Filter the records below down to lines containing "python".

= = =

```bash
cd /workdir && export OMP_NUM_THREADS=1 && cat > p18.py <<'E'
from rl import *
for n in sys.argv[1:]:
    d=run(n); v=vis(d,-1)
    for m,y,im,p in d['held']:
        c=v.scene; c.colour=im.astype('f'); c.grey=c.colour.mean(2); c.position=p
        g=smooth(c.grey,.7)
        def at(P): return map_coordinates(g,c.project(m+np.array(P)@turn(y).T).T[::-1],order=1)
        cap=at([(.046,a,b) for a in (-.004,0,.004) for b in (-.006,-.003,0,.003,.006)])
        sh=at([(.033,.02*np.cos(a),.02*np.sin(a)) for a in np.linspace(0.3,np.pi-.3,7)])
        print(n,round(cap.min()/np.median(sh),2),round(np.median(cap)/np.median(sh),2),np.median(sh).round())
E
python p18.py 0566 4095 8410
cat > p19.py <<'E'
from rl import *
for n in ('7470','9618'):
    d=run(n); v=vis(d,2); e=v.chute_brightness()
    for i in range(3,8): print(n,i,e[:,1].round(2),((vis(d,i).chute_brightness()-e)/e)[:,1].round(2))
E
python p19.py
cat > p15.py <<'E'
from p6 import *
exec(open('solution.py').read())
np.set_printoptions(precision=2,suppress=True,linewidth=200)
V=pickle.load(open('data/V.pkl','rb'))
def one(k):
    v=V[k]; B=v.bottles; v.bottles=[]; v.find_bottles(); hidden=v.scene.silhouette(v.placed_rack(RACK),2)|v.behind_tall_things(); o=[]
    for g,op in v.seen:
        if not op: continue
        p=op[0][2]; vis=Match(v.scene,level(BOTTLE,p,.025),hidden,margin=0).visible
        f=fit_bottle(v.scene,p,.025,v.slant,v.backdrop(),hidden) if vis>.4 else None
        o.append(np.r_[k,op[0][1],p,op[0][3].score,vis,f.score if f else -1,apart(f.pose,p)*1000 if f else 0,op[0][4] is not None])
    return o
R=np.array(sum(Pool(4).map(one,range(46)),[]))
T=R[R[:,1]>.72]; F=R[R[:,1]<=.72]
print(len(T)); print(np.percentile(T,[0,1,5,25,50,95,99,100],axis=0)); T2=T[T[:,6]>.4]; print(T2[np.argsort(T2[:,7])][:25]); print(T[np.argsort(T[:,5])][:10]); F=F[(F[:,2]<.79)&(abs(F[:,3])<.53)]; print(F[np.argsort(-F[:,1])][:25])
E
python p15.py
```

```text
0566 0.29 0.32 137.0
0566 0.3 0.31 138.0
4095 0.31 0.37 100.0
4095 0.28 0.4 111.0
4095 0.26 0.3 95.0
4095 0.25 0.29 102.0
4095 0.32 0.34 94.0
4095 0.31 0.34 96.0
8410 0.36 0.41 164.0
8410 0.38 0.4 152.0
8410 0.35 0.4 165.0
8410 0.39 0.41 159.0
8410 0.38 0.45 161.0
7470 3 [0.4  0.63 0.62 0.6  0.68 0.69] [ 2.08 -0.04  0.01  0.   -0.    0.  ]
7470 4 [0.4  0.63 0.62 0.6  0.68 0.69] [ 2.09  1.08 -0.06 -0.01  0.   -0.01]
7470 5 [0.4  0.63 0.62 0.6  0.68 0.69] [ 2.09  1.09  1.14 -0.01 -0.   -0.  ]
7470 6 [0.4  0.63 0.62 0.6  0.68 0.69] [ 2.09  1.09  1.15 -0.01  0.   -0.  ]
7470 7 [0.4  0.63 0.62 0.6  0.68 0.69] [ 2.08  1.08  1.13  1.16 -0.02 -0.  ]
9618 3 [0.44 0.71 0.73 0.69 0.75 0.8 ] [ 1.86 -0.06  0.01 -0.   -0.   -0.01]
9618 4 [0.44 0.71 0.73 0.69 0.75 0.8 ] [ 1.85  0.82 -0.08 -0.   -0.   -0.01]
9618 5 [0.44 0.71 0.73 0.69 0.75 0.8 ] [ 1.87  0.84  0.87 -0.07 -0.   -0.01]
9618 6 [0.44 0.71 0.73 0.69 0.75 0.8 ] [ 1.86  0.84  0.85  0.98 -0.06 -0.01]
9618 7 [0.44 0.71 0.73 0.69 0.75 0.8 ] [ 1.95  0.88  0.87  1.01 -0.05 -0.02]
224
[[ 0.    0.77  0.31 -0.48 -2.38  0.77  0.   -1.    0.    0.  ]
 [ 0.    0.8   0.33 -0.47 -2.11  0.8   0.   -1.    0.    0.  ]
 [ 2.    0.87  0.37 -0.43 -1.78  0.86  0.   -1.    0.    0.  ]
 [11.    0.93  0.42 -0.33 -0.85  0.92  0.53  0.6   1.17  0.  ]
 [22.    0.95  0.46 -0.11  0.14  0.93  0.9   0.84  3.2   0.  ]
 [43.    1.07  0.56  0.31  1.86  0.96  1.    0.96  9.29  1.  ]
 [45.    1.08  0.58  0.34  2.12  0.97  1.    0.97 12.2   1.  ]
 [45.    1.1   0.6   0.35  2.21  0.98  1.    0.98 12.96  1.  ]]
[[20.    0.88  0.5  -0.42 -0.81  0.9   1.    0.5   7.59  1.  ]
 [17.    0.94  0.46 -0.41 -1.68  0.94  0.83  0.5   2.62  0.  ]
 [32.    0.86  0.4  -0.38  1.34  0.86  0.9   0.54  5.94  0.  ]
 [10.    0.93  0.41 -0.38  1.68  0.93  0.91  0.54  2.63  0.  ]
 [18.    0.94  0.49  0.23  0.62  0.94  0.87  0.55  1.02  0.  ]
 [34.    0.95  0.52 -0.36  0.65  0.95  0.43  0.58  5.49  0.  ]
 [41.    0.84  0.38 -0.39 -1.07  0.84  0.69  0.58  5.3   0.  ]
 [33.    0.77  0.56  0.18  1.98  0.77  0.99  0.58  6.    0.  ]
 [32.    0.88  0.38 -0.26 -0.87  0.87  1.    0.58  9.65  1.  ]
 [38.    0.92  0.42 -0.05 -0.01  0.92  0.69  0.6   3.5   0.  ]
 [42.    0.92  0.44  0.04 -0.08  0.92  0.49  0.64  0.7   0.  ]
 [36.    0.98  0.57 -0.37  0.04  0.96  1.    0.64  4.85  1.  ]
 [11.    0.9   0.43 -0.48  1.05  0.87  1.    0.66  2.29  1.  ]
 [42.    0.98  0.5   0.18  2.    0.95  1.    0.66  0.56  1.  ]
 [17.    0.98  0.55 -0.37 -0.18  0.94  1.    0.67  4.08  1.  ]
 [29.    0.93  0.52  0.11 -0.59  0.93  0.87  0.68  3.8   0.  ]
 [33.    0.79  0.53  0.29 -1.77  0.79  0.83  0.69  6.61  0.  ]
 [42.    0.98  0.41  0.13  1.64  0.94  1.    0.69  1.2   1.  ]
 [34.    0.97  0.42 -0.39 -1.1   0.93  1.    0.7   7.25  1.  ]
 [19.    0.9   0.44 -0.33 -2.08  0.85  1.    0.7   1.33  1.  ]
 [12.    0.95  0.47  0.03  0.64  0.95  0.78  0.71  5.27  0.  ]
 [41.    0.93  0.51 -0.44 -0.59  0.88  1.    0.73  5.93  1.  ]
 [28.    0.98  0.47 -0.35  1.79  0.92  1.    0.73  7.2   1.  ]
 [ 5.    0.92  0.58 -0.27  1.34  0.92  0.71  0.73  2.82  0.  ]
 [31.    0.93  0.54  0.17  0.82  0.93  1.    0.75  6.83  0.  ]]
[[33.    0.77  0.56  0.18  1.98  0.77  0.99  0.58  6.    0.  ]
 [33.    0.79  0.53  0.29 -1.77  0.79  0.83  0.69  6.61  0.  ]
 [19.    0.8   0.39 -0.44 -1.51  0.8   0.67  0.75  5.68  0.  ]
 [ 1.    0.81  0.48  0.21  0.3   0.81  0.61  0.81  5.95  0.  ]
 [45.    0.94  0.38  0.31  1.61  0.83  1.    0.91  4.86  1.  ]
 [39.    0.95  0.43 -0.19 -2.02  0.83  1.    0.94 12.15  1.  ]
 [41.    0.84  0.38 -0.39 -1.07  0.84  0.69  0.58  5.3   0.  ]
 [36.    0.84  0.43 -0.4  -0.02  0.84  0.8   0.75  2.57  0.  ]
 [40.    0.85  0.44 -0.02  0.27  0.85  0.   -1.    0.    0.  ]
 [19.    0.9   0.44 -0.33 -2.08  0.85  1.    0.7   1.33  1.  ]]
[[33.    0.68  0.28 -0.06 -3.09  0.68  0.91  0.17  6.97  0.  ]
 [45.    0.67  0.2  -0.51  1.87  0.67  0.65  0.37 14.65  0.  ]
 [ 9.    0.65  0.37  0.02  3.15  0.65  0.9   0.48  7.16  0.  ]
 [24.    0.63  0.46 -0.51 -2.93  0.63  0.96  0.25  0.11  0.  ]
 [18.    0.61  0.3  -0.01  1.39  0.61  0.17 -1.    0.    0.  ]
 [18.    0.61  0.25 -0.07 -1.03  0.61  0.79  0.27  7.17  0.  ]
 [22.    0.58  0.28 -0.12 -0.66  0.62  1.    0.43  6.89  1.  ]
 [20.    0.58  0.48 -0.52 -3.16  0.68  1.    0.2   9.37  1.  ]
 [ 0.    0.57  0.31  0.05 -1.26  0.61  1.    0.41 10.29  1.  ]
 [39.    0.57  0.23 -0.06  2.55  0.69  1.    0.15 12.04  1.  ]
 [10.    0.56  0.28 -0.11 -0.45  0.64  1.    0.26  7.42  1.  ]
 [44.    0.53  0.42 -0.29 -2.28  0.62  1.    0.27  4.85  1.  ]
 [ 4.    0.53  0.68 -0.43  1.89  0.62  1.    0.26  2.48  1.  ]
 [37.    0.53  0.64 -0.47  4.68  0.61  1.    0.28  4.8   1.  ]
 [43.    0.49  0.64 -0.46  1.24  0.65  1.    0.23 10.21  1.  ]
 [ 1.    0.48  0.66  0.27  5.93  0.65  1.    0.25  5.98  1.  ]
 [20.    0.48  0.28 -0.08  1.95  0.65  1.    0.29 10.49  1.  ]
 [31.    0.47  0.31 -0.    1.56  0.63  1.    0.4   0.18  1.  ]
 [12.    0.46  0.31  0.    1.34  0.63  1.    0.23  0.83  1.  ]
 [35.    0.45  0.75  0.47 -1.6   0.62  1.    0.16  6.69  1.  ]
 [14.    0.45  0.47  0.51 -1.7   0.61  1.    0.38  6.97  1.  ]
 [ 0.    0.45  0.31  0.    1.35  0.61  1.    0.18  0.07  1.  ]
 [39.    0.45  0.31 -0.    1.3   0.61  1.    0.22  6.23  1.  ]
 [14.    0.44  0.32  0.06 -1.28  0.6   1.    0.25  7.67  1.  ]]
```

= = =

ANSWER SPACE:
python p18.py 0566 4095 8410
python p19.py
python p15.py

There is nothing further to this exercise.